2022 began quietly, cautiously. Moving tenuously on tip-toes, carefully stepping around the remnants of the pandemic while trying to move forward anew, the trajectory was unclear. For a while, business began to improve, life started humming ahead like “normal” while we picked up the pieces of a broken society. Despite clear progress, it feels like running in place when we stop to look up at the unchanged scenery around us. Alas, that’s not true; if anything, in many ways, we’re going backwards again.

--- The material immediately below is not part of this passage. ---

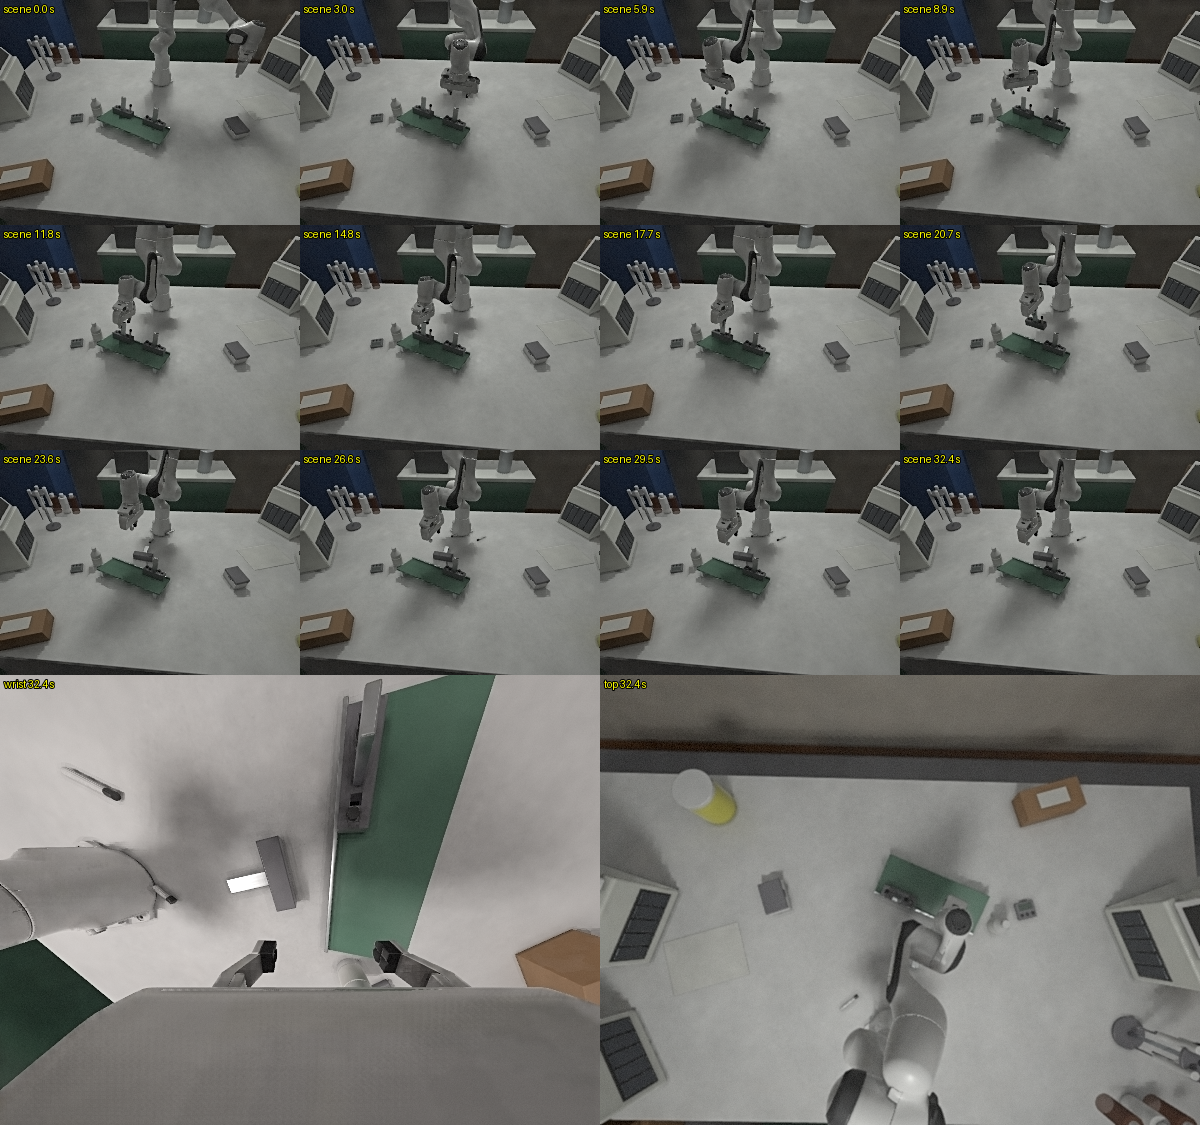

Right now, as I do at the close of every year, I’m talking about the restaurants that have left us. This was a particularly brutal culling to look back on, wiping out true pillars of our Austin vegan community in a matter of months. What once seemed stable, unshakable, and always reliable are now mere memories. Such losses are crushing, but let’s take a moment to celebrate the fleeting moments that we were fortunate enough to share.

Sundaze

Sundaze slipped away while no one was looking. One day the south trailer was missing in action, then mobile orders were turned off for their Possum Park location, and finally, the website went down. Only unanswered questions remain in their wake. It seems pretty conclusive that no matter what happened, their affordable fast food-style vegan fried chicken sandwiches will grace our city streets no more.

Binge Kitchen

Binge Kitchen lives on in San Antonio, but this bastion of vegan soul food and southern specialties has closed up shop in the capitol city. Austin is now bereft of the southern-style home cooking they excelled at, smothered in love as if it was gravy. Hope remains that they may reopen in a new spot, but no solid leads have yet materialized.

Sweet Ritual

Sweet Ritual called it quits in late May after over 10 years in business. Having survived so many tough transitions with a seemingly endless upward trajectory, this announcement was a real bellwether of change. Between the combination of ingredient shortages and increasing expenses, the pioneering scoop shop could no longer keep its cool. As one of my earliest memories of Austin, and a deep love of ice cream in general, this one hit me particularly hard.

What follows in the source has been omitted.